81. “Hiroshima mon Amour”, Alain Resnais (1959)

Part of The 100 Greatest Movies I’ve Ever Seen list.

Hiroshima mon Amour

Hiroshima mon Amour aka Hiroshima My Love

dir. Alain Resnais (1959) scr. Marguerite Duras cin. Michio Takahashi and Sacha Vierny with Emmanuelle Riva and Eiji Okada

In 100 words: Memory and the act of remembering are the main concerns of this French New Wave classic, opening with an incredible montage of newsreel, recreations, and documentary footage of Hiroshima juxtaposed with shots of two embracing bodies, first covered in ashes, then in sweat. She and He discuss the nature of memory, especially trauma, how one inhabits or experiences them and how one forgets them. That these conversations all play out amidst a credible dissolution of a love affair is Duras’s power. That these are presented with stunning imagery, ingenious editing, and sinuous music akin to reliving memories is Resnais’ gift.
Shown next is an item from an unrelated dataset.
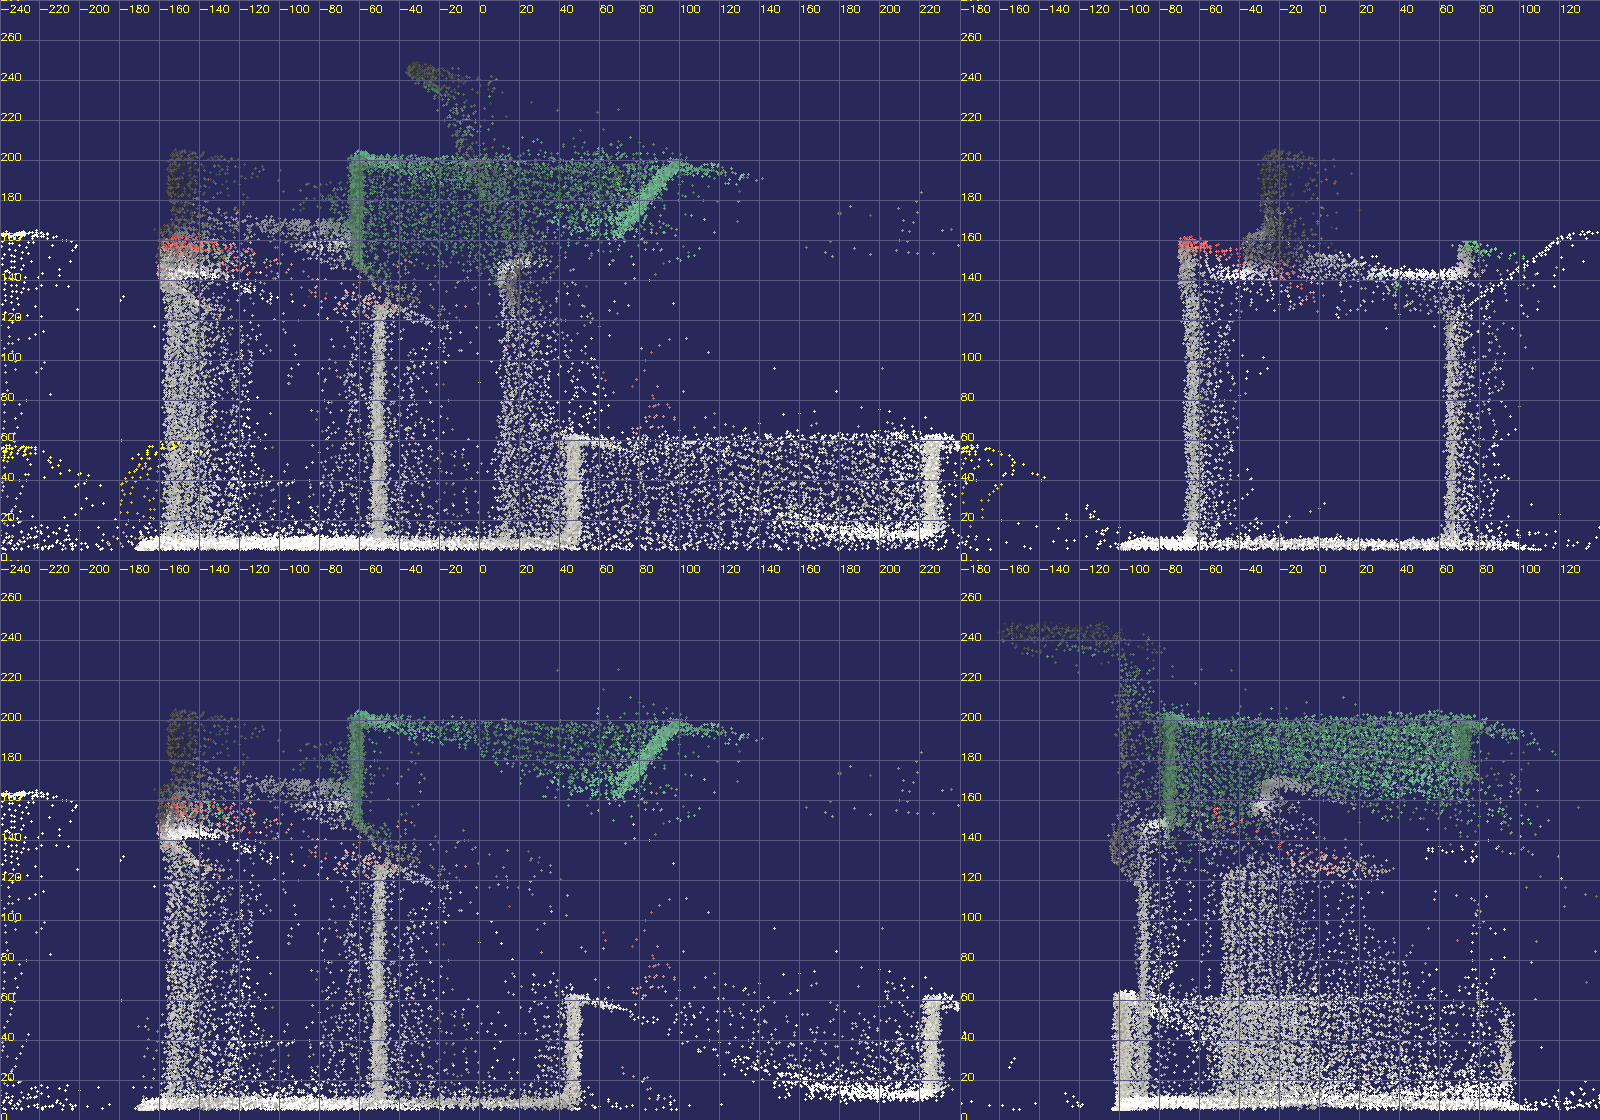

Other Movies for Context: Resnais has a fascinating and long filmography, but I’ve seen three other works from him: the incredible and important documentary Night and Fog (1955) about the Holocaust, Last Year in Marienbad (1961), which gave me a headache, and Mon oncle d’Amerique (1980), which was great but felt like a dream. In terms of the subject matter, the only other definitive Hiroshima movie I can think of is Shohei Imamura’s Black Rain (1988), which plays out more like a straight-up drama, but with heightened and lurid flashback scenes that recall Resnais’s film.